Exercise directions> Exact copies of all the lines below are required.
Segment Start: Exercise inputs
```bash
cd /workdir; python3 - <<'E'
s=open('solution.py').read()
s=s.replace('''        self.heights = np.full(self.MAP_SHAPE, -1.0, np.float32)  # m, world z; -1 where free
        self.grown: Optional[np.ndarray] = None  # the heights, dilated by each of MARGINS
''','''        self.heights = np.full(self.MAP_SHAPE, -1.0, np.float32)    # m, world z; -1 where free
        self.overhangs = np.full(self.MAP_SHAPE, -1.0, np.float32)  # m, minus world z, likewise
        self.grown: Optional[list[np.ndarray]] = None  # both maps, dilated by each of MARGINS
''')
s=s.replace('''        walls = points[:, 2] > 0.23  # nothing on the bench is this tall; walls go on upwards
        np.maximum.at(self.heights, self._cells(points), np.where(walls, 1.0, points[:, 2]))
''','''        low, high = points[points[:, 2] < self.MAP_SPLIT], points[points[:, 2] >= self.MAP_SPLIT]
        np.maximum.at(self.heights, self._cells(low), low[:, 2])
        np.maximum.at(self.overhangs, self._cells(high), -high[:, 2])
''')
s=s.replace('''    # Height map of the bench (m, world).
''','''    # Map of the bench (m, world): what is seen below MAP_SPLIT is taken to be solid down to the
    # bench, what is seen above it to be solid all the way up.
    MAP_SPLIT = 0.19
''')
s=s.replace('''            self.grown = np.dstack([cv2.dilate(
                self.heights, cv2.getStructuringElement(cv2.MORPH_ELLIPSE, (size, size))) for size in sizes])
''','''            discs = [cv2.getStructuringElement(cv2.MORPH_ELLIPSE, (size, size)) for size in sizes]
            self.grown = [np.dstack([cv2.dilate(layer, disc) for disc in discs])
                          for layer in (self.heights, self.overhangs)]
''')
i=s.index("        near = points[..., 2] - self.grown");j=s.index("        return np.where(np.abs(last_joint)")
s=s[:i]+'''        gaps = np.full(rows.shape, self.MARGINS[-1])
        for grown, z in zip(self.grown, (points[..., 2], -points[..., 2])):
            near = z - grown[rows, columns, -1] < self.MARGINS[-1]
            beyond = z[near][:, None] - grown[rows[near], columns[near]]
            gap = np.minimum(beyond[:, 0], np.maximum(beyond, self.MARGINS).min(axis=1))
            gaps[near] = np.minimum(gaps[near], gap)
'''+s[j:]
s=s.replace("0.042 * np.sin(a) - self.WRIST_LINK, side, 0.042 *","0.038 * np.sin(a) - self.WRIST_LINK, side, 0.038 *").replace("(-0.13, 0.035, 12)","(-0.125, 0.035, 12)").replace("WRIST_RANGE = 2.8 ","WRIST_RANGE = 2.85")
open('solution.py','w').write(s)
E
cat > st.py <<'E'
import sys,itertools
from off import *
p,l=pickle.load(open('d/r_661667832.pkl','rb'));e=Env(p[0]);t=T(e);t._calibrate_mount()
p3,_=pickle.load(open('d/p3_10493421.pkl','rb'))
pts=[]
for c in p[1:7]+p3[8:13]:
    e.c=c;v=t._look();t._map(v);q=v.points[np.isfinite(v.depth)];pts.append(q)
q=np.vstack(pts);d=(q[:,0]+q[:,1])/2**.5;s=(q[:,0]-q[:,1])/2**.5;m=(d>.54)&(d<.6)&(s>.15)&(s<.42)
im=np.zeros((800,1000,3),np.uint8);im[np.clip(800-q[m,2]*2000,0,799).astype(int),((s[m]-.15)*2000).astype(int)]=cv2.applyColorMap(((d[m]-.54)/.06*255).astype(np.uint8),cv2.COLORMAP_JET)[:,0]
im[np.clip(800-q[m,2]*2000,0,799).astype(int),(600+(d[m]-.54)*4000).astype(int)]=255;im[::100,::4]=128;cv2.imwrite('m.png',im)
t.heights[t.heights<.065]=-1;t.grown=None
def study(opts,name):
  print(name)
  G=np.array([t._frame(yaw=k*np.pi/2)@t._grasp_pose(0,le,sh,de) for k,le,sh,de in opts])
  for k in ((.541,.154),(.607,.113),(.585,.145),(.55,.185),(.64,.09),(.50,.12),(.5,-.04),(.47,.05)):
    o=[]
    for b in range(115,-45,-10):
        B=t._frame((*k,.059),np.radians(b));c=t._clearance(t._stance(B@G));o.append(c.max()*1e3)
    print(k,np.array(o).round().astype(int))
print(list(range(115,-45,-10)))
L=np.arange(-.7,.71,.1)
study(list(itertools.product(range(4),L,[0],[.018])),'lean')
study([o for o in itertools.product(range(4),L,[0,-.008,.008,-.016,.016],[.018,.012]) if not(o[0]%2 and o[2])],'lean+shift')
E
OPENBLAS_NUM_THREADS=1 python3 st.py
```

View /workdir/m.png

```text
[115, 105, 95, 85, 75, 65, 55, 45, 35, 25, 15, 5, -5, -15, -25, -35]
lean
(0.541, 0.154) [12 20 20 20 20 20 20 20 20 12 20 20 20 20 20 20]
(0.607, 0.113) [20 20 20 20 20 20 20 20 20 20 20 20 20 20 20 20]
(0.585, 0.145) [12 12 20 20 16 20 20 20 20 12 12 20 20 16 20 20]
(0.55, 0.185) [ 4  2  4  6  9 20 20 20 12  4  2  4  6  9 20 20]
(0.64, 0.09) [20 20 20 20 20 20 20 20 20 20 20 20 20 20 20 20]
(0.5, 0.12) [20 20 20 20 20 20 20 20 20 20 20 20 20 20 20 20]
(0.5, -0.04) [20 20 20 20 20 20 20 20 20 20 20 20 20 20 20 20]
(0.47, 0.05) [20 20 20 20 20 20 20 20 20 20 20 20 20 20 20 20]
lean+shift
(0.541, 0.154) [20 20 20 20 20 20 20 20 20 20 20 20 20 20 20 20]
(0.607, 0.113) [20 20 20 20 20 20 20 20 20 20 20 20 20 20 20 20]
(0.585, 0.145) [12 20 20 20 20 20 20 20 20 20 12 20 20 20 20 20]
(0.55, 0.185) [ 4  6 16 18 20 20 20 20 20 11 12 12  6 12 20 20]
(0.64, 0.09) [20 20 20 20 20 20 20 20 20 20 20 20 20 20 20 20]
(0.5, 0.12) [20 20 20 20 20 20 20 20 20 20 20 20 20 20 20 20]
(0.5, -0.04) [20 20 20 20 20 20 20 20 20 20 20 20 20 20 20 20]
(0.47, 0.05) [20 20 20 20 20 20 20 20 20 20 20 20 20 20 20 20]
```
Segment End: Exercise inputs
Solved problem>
```bash
cd /workdir; python3 - <<'E'
s=open('solution.py').read()
s=s.replace('''        self.heights = np.full(self.MAP_SHAPE, -1.0, np.float32)  # m, world z; -1 where free
        self.grown: Optional[np.ndarray] = None  # the heights, dilated by each of MARGINS
''','''        self.heights = np.full(self.MAP_SHAPE, -1.0, np.float32)    # m, world z; -1 where free
        self.overhangs = np.full(self.MAP_SHAPE, -1.0, np.float32)  # m, minus world z, likewise
        self.grown: Optional[list[np.ndarray]] = None  # both maps, dilated by each of MARGINS
''')
s=s.replace('''        walls = points[:, 2] > 0.23  # nothing on the bench is this tall; walls go on upwards
        np.maximum.at(self.heights, self._cells(points), np.where(walls, 1.0, points[:, 2]))
''','''        low, high = points[points[:, 2] < self.MAP_SPLIT], points[points[:, 2] >= self.MAP_SPLIT]
        np.maximum.at(self.heights, self._cells(low), low[:, 2])
        np.maximum.at(self.overhangs, self._cells(high), -high[:, 2])
''')
s=s.replace('''    # Height map of the bench (m, world).
''','''    # Map of the bench (m, world): what is seen below MAP_SPLIT is taken to be solid down to the
    # bench, what is seen above it to be solid all the way up.
    MAP_SPLIT = 0.19
''')
s=s.replace('''            self.grown = np.dstack([cv2.dilate(
                self.heights, cv2.getStructuringElement(cv2.MORPH_ELLIPSE, (size, size))) for size in sizes])
''','''            discs = [cv2.getStructuringElement(cv2.MORPH_ELLIPSE, (size, size)) for size in sizes]
            self.grown = [np.dstack([cv2.dilate(layer, disc) for disc in discs])
                          for layer in (self.heights, self.overhangs)]
''')
i=s.index("        near = points[..., 2] - self.grown");j=s.index("        return np.where(np.abs(last_joint)")
s=s[:i]+'''        gaps = np.full(rows.shape, self.MARGINS[-1])
        for grown, z in zip(self.grown, (points[..., 2], -points[..., 2])):
            near = z - grown[rows, columns, -1] < self.MARGINS[-1]
            beyond = z[near][:, None] - grown[rows[near], columns[near]]
            gap = np.minimum(beyond[:, 0], np.maximum(beyond, self.MARGINS).min(axis=1))
            gaps[near] = np.minimum(gaps[near], gap)
'''+s[j:]
s=s.replace("0.042 * np.sin(a) - self.WRIST_LINK, side, 0.042 *","0.038 * np.sin(a) - self.WRIST_LINK, side, 0.038 *").replace("(-0.13, 0.035, 12)","(-0.125, 0.035, 12)").replace("WRIST_RANGE = 2.8 ","WRIST_RANGE = 2.85")
open('solution.py','w').write(s)
E
cat > st.py <<'E'
import sys,itertools
from off import *
p,l=pickle.load(open('d/r_661667832.pkl','rb'));e=Env(p[0]);t=T(e);t._calibrate_mount()
p3,_=pickle.load(open('d/p3_10493421.pkl','rb'))
pts=[]
for c in p[1:7]+p3[8:13]:
    e.c=c;v=t._look();t._map(v);q=v.points[np.isfinite(v.depth)];pts.append(q)
q=np.vstack(pts);d=(q[:,0]+q[:,1])/2**.5;s=(q[:,0]-q[:,1])/2**.5;m=(d>.54)&(d<.6)&(s>.15)&(s<.42)
im=np.zeros((800,1000,3),np.uint8);im[np.clip(800-q[m,2]*2000,0,799).astype(int),((s[m]-.15)*2000).astype(int)]=cv2.applyColorMap(((d[m]-.54)/.06*255).astype(np.uint8),cv2.COLORMAP_JET)[:,0]
im[np.clip(800-q[m,2]*2000,0,799).astype(int),(600+(d[m]-.54)*4000).astype(int)]=255;im[::100,::4]=128;cv2.imwrite('m.png',im)
t.heights[t.heights<.065]=-1;t.grown=None
def study(opts,name):
  print(name)
  G=np.array([t._frame(yaw=k*np.pi/2)@t._grasp_pose(0,le,sh,de) for k,le,sh,de in opts])
  for k in ((.541,.154),(.607,.113),(.585,.145),(.55,.185),(.64,.09),(.50,.12),(.5,-.04),(.47,.05)):
    o=[]
    for b in range(115,-45,-10):
        B=t._frame((*k,.059),np.radians(b));c=t._clearance(t._stance(B@G));o.append(c.max()*1e3)
    print(k,np.array(o).round().astype(int))
print(list(range(115,-45,-10)))
L=np.arange(-.7,.71,.1)
study(list(itertools.product(range(4),L,[0],[.018])),'lean')
study([o for o in itertools.product(range(4),L,[0,-.008,.008,-.016,.016],[.018,.012]) if not(o[0]%2 and o[2])],'lean+shift')
E
OPENBLAS_NUM_THREADS=1 python3 st.py
```

View /workdir/m.png

```text
[115, 105, 95, 85, 75, 65, 55, 45, 35, 25, 15, 5, -5, -15, -25, -35]
lean
(0.541, 0.154) [12 20 20 20 20 20 20 20 20 12 20 20 20 20 20 20]
(0.607, 0.113) [20 20 20 20 20 20 20 20 20 20 20 20 20 20 20 20]
(0.585, 0.145) [12 12 20 20 16 20 20 20 20 12 12 20 20 16 20 20]
(0.55, 0.185) [ 4  2  4  6  9 20 20 20 12  4  2  4  6  9 20 20]
(0.64, 0.09) [20 20 20 20 20 20 20 20 20 20 20 20 20 20 20 20]
(0.5, 0.12) [20 20 20 20 20 20 20 20 20 20 20 20 20 20 20 20]
(0.5, -0.04) [20 20 20 20 20 20 20 20 20 20 20 20 20 20 20 20]
(0.47, 0.05) [20 20 20 20 20 20 20 20 20 20 20 20 20 20 20 20]
lean+shift
(0.541, 0.154) [20 20 20 20 20 20 20 20 20 20 20 20 20 20 20 20]
(0.607, 0.113) [20 20 20 20 20 20 20 20 20 20 20 20 20 20 20 20]
(0.585, 0.145) [12 20 20 20 20 20 20 20 20 20 12 20 20 20 20 20]
(0.55, 0.185) [ 4  6 16 18 20 20 20 20 20 11 12 12  6 12 20 20]
(0.64, 0.09) [20 20 20 20 20 20 20 20 20 20 20 20 20 20 20 20]
(0.5, 0.12) [20 20 20 20 20 20 20 20 20 20 20 20 20 20 20 20]
(0.5, -0.04) [20 20 20 20 20 20 20 20 20 20 20 20 20 20 20 20]
(0.47, 0.05) [20 20 20 20 20 20 20 20 20 20 20 20 20 20 20 20]
```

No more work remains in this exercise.